1. For each method of aging, several samples are created
for each paper type.
2. The agents are applied to the papers using two methods
i. Dipping in the solution
ii. Brushing the solution
3. For methods like sun drying, baking, and ironing,
appropriate procedures are used.
4. The samples are then subjected to various analysis
5. Observations are made and the results are inferred.
There is no single method that can exactly make a paper
resemble a naturally old paper. Different types of paper used has
differing results based on their reaction with different artificial
aging agents [16-24]. Each paper type and their reaction with
artificial agents, which resembles naturally old paper are plotted on pie charts Figure 2-6.
From this research study, it is confirmed that it is not possible
to age a new paper in and out exactly like the naturally aged one.

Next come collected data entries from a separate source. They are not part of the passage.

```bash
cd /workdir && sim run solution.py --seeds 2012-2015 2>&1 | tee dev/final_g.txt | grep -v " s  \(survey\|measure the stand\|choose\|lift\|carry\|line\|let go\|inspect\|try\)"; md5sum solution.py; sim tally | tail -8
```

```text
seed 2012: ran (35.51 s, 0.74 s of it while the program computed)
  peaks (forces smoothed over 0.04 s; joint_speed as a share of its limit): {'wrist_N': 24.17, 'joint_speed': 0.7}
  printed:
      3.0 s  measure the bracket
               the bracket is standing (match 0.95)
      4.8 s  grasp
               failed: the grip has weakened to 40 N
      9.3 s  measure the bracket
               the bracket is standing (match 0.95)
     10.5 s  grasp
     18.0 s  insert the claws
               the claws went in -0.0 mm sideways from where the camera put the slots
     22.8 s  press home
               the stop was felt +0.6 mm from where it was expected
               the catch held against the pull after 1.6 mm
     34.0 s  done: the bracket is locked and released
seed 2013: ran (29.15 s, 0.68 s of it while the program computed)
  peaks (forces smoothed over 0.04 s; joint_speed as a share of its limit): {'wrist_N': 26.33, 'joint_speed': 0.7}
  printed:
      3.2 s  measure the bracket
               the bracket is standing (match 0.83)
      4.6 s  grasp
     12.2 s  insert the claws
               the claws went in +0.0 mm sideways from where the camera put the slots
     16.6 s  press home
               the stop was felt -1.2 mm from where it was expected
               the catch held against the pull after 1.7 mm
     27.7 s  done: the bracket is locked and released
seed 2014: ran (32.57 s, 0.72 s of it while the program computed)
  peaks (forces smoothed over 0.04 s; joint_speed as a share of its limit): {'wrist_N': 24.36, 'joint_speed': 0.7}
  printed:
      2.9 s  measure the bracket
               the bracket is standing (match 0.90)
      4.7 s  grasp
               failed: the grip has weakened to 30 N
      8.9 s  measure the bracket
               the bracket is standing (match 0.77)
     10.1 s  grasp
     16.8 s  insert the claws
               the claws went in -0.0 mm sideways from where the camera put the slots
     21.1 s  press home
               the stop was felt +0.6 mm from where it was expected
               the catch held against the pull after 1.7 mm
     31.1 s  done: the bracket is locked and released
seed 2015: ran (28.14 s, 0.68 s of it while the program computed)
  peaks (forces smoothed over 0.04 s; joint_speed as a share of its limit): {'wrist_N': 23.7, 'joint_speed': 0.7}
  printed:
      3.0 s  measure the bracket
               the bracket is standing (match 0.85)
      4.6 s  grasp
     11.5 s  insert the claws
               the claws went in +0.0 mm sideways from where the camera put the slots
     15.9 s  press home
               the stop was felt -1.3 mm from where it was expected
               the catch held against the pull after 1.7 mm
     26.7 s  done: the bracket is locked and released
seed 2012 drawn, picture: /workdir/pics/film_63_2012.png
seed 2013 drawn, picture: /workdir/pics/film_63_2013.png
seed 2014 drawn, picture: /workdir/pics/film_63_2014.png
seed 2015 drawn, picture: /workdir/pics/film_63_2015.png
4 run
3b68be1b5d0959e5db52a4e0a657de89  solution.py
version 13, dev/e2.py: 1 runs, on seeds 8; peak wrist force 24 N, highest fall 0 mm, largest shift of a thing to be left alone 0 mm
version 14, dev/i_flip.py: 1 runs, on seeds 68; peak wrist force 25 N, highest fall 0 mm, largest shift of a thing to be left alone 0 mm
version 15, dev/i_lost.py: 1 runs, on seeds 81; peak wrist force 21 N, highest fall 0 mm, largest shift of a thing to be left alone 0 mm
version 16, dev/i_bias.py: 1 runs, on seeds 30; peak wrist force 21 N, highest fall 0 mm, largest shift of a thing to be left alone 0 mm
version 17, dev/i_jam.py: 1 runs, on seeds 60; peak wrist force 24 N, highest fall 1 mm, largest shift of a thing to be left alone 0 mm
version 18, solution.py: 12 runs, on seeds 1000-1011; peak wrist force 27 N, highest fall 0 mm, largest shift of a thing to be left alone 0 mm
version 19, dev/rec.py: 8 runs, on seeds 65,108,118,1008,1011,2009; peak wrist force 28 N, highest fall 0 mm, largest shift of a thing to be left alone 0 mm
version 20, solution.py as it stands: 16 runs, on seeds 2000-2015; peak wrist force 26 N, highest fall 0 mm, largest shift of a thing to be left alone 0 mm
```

Instead, it is possible to forge a new paper exactly like a naturally
aged paper, by appearance alone [26,27]. In that context, the
differences between naturally aged and artificially aged samples
are mentioned in Table 1 above, and they can be considered as the
basic comparison factors to justify the genuineness of an acclaimed
old document. On the contrary to the popular notion that expensive
and complex techniques such as FTIR spectroscopy, radio-carbon
dating, ink analysis, etc. are necessary to differentiate artificially
and naturally aged papers. But the differentiation can be done
with a few basic scientific examinations and techniques listed in
this study. In a hypothetical situation, it is possible for someone
to frame an authentic document holder by adding artificial agents
on naturally old paper. In such cases, it is certain that these agents
do have specific effects on the naturally old papers, but very
superficially. Internally, these agents had negligible or no effect on
the old papers. And when the samples were treated with certain
simple discolouring agents such as water, vinegar, and bleach, the
effect on papers was different depending upon the paper type and
the artificial agent used on them from mild to complete whitening/
discoloration of the paper. This discoloration caused pertaining
to the falsity of the age of the document is in contrast to the
naturally aged documents in which no or negligible discolorations
is observed. This can act as yet another identification technique to
differentiate original and forged samples.
Finally, it is noted that not only the artificial aging agents are
responsible for the changes in characteristics of the paper, but
other factors such as the paper type, additional treatments like
water or hot iron, and application method of agents also had a
combined effect on the samples leading to its aged appearance.